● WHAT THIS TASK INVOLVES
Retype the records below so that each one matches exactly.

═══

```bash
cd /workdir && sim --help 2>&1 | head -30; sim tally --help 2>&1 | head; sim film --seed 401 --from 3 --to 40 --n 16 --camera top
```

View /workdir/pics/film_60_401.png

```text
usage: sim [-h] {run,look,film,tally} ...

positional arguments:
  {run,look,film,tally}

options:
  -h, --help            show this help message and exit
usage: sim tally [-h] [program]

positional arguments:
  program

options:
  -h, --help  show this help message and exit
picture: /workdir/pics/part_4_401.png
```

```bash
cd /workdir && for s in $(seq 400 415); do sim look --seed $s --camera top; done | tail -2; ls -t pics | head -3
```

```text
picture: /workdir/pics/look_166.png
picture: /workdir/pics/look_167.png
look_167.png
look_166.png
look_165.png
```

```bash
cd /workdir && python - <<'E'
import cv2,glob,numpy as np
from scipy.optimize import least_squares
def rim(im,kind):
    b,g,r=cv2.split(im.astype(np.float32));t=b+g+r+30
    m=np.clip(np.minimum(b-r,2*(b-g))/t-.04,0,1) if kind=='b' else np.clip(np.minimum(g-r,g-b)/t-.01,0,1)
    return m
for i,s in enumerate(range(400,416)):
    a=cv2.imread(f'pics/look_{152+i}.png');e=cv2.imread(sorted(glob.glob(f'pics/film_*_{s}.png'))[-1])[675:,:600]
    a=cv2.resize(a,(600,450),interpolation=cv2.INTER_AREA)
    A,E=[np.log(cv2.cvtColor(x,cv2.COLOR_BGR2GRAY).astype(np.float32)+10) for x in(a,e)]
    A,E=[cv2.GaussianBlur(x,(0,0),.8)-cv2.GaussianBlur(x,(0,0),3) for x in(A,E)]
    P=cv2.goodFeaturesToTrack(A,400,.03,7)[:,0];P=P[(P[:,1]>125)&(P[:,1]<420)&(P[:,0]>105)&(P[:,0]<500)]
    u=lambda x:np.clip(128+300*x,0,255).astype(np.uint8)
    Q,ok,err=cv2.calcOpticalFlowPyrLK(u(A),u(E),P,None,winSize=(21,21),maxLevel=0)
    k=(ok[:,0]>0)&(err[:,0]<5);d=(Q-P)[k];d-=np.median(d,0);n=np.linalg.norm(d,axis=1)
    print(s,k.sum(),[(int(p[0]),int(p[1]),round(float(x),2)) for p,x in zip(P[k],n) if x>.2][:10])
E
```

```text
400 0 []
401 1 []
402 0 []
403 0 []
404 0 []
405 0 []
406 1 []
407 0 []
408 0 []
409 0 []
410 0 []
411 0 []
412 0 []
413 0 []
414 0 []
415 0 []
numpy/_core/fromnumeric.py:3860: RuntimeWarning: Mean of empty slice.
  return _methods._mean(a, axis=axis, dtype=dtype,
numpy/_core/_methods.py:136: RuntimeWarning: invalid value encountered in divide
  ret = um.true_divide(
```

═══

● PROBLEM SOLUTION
```bash
cd /workdir && sim --help 2>&1 | head -30; sim tally --help 2>&1 | head; sim film --seed 401 --from 3 --to 40 --n 16 --camera top
```

View /workdir/pics/film_60_401.png

```text
usage: sim [-h] {run,look,film,tally} ...

positional arguments:
  {run,look,film,tally}

options:
  -h, --help            show this help message and exit
usage: sim tally [-h] [program]

positional arguments:
  program

options:
  -h, --help  show this help message and exit
picture: /workdir/pics/part_4_401.png
```

```bash
cd /workdir && for s in $(seq 400 415); do sim look --seed $s --camera top; done | tail -2; ls -t pics | head -3
```

```text
picture: /workdir/pics/look_166.png
picture: /workdir/pics/look_167.png
look_167.png
look_166.png
look_165.png
```

```bash
cd /workdir && python - <<'E'
import cv2,glob,numpy as np
from scipy.optimize import least_squares
def rim(im,kind):
    b,g,r=cv2.split(im.astype(np.float32));t=b+g+r+30
    m=np.clip(np.minimum(b-r,2*(b-g))/t-.04,0,1) if kind=='b' else np.clip(np.minimum(g-r,g-b)/t-.01,0,1)
    return m
for i,s in enumerate(range(400,416)):
    a=cv2.imread(f'pics/look_{152+i}.png');e=cv2.imread(sorted(glob.glob(f'pics/film_*_{s}.png'))[-1])[675:,:600]
    a=cv2.resize(a,(600,450),interpolation=cv2.INTER_AREA)
    A,E=[np.log(cv2.cvtColor(x,cv2.COLOR_BGR2GRAY).astype(np.float32)+10) for x in(a,e)]
    A,E=[cv2.GaussianBlur(x,(0,0),.8)-cv2.GaussianBlur(x,(0,0),3) for x in(A,E)]
    P=cv2.goodFeaturesToTrack(A,400,.03,7)[:,0];P=P[(P[:,1]>125)&(P[:,1]<420)&(P[:,0]>105)&(P[:,0]<500)]
    u=lambda x:np.clip(128+300*x,0,255).astype(np.uint8)
    Q,ok,err=cv2.calcOpticalFlowPyrLK(u(A),u(E),P,None,winSize=(21,21),maxLevel=0)
    k=(ok[:,0]>0)&(err[:,0]<5);d=(Q-P)[k];d-=np.median(d,0);n=np.linalg.norm(d,axis=1)
    print(s,k.sum(),[(int(p[0]),int(p[1]),round(float(x),2)) for p,x in zip(P[k],n) if x>.2][:10])
E
```

```text
400 0 []
401 1 []
402 0 []
403 0 []
404 0 []
405 0 []
406 1 []
407 0 []
408 0 []
409 0 []
410 0 []
411 0 []
412 0 []
413 0 []
414 0 []
415 0 []
numpy/_core/fromnumeric.py:3860: RuntimeWarning: Mean of empty slice.
  return _methods._mean(a, axis=axis, dtype=dtype,
numpy/_core/_methods.py:136: RuntimeWarning: invalid value encountered in divide
  ret = um.true_divide(
```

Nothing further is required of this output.